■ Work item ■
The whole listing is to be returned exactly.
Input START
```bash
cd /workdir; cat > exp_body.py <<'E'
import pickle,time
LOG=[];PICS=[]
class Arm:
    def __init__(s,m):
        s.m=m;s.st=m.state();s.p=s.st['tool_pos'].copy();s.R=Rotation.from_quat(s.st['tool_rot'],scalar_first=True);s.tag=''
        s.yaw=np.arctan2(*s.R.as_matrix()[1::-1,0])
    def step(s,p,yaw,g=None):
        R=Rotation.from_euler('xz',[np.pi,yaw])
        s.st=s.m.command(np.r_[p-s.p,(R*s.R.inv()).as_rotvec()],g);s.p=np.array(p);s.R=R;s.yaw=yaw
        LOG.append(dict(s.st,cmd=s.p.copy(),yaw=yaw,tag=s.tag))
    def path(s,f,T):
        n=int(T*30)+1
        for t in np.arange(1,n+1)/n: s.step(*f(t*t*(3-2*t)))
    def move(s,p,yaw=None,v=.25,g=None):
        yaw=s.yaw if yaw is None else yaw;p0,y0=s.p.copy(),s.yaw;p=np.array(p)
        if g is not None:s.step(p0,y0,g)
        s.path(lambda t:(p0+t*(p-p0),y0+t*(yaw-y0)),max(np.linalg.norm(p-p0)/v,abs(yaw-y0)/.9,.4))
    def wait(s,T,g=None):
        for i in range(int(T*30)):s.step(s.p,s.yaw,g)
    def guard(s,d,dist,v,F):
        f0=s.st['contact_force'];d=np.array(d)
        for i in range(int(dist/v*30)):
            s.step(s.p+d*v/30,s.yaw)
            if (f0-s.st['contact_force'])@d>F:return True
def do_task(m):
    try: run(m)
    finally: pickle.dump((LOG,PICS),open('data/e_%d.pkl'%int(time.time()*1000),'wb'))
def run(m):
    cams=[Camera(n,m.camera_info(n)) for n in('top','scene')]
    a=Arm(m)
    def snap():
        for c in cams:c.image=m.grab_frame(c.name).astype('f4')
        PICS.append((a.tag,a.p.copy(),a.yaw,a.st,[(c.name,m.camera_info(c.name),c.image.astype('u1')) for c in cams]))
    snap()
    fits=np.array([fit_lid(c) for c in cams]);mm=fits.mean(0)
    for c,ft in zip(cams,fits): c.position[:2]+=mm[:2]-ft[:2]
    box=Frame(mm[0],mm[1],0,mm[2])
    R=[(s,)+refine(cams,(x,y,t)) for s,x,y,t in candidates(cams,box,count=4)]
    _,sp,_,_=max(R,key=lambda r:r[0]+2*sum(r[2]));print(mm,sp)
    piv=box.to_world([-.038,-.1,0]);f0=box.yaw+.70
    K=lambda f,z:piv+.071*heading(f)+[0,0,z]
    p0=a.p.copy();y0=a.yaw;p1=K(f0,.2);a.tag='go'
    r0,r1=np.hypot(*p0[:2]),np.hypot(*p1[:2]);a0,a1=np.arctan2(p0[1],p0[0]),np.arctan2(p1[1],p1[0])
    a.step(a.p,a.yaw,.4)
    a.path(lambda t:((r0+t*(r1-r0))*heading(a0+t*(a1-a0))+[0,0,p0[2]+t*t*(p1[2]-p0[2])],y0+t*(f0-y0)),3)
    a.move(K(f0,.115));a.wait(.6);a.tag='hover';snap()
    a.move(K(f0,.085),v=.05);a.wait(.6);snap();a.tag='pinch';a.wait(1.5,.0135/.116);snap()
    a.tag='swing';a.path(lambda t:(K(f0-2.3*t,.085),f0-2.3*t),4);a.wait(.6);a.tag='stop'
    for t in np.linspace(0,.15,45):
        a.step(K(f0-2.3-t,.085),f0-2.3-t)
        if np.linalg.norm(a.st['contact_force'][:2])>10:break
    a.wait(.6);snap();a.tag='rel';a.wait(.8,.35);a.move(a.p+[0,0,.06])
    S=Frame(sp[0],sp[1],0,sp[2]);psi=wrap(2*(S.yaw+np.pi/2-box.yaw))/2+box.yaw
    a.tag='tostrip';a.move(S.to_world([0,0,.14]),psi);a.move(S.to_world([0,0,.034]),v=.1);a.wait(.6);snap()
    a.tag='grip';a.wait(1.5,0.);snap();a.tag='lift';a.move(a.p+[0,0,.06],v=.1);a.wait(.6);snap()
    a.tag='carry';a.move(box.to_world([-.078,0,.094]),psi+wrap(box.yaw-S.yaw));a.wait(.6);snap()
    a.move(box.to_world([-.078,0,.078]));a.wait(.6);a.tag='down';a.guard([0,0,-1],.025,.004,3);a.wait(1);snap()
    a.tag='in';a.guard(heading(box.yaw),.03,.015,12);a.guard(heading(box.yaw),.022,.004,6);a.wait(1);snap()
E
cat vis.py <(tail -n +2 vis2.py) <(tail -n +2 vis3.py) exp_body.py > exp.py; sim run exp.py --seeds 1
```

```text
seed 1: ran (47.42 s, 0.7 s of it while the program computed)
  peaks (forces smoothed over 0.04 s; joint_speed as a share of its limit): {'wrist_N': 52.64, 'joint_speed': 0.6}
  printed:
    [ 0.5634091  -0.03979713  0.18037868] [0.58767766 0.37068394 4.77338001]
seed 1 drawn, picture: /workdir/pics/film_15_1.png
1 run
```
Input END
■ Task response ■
```bash
cd /workdir; cat > exp_body.py <<'E'
import pickle,time
LOG=[];PICS=[]
class Arm:
    def __init__(s,m):
        s.m=m;s.st=m.state();s.p=s.st['tool_pos'].copy();s.R=Rotation.from_quat(s.st['tool_rot'],scalar_first=True);s.tag=''
        s.yaw=np.arctan2(*s.R.as_matrix()[1::-1,0])
    def step(s,p,yaw,g=None):
        R=Rotation.from_euler('xz',[np.pi,yaw])
        s.st=s.m.command(np.r_[p-s.p,(R*s.R.inv()).as_rotvec()],g);s.p=np.array(p);s.R=R;s.yaw=yaw
        LOG.append(dict(s.st,cmd=s.p.copy(),yaw=yaw,tag=s.tag))
    def path(s,f,T):
        n=int(T*30)+1
        for t in np.arange(1,n+1)/n: s.step(*f(t*t*(3-2*t)))
    def move(s,p,yaw=None,v=.25,g=None):
        yaw=s.yaw if yaw is None else yaw;p0,y0=s.p.copy(),s.yaw;p=np.array(p)
        if g is not None:s.step(p0,y0,g)
        s.path(lambda t:(p0+t*(p-p0),y0+t*(yaw-y0)),max(np.linalg.norm(p-p0)/v,abs(yaw-y0)/.9,.4))
    def wait(s,T,g=None):
        for i in range(int(T*30)):s.step(s.p,s.yaw,g)
    def guard(s,d,dist,v,F):
        f0=s.st['contact_force'];d=np.array(d)
        for i in range(int(dist/v*30)):
            s.step(s.p+d*v/30,s.yaw)
            if (f0-s.st['contact_force'])@d>F:return True
def do_task(m):
    try: run(m)
    finally: pickle.dump((LOG,PICS),open('data/e_%d.pkl'%int(time.time()*1000),'wb'))
def run(m):
    cams=[Camera(n,m.camera_info(n)) for n in('top','scene')]
    a=Arm(m)
    def snap():
        for c in cams:c.image=m.grab_frame(c.name).astype('f4')
        PICS.append((a.tag,a.p.copy(),a.yaw,a.st,[(c.name,m.camera_info(c.name),c.image.astype('u1')) for c in cams]))
    snap()
    fits=np.array([fit_lid(c) for c in cams]);mm=fits.mean(0)
    for c,ft in zip(cams,fits): c.position[:2]+=mm[:2]-ft[:2]
    box=Frame(mm[0],mm[1],0,mm[2])
    R=[(s,)+refine(cams,(x,y,t)) for s,x,y,t in candidates(cams,box,count=4)]
    _,sp,_,_=max(R,key=lambda r:r[0]+2*sum(r[2]));print(mm,sp)
    piv=box.to_world([-.038,-.1,0]);f0=box.yaw+.70
    K=lambda f,z:piv+.071*heading(f)+[0,0,z]
    p0=a.p.copy();y0=a.yaw;p1=K(f0,.2);a.tag='go'
    r0,r1=np.hypot(*p0[:2]),np.hypot(*p1[:2]);a0,a1=np.arctan2(p0[1],p0[0]),np.arctan2(p1[1],p1[0])
    a.step(a.p,a.yaw,.4)
    a.path(lambda t:((r0+t*(r1-r0))*heading(a0+t*(a1-a0))+[0,0,p0[2]+t*t*(p1[2]-p0[2])],y0+t*(f0-y0)),3)
    a.move(K(f0,.115));a.wait(.6);a.tag='hover';snap()
    a.move(K(f0,.085),v=.05);a.wait(.6);snap();a.tag='pinch';a.wait(1.5,.0135/.116);snap()
    a.tag='swing';a.path(lambda t:(K(f0-2.3*t,.085),f0-2.3*t),4);a.wait(.6);a.tag='stop'
    for t in np.linspace(0,.15,45):
        a.step(K(f0-2.3-t,.085),f0-2.3-t)
        if np.linalg.norm(a.st['contact_force'][:2])>10:break
    a.wait(.6);snap();a.tag='rel';a.wait(.8,.35);a.move(a.p+[0,0,.06])
    S=Frame(sp[0],sp[1],0,sp[2]);psi=wrap(2*(S.yaw+np.pi/2-box.yaw))/2+box.yaw
    a.tag='tostrip';a.move(S.to_world([0,0,.14]),psi);a.move(S.to_world([0,0,.034]),v=.1);a.wait(.6);snap()
    a.tag='grip';a.wait(1.5,0.);snap();a.tag='lift';a.move(a.p+[0,0,.06],v=.1);a.wait(.6);snap()
    a.tag='carry';a.move(box.to_world([-.078,0,.094]),psi+wrap(box.yaw-S.yaw));a.wait(.6);snap()
    a.move(box.to_world([-.078,0,.078]));a.wait(.6);a.tag='down';a.guard([0,0,-1],.025,.004,3);a.wait(1);snap()
    a.tag='in';a.guard(heading(box.yaw),.03,.015,12);a.guard(heading(box.yaw),.022,.004,6);a.wait(1);snap()
E
cat vis.py <(tail -n +2 vis2.py) <(tail -n +2 vis3.py) exp_body.py > exp.py; sim run exp.py --seeds 1
```

```text
seed 1: ran (47.42 s, 0.7 s of it while the program computed)
  peaks (forces smoothed over 0.04 s; joint_speed as a share of its limit): {'wrist_N': 52.64, 'joint_speed': 0.6}
  printed:
    [ 0.5634091  -0.03979713  0.18037868] [0.58767766 0.37068394 4.77338001]
seed 1 drawn, picture: /workdir/pics/film_15_1.png
1 run
```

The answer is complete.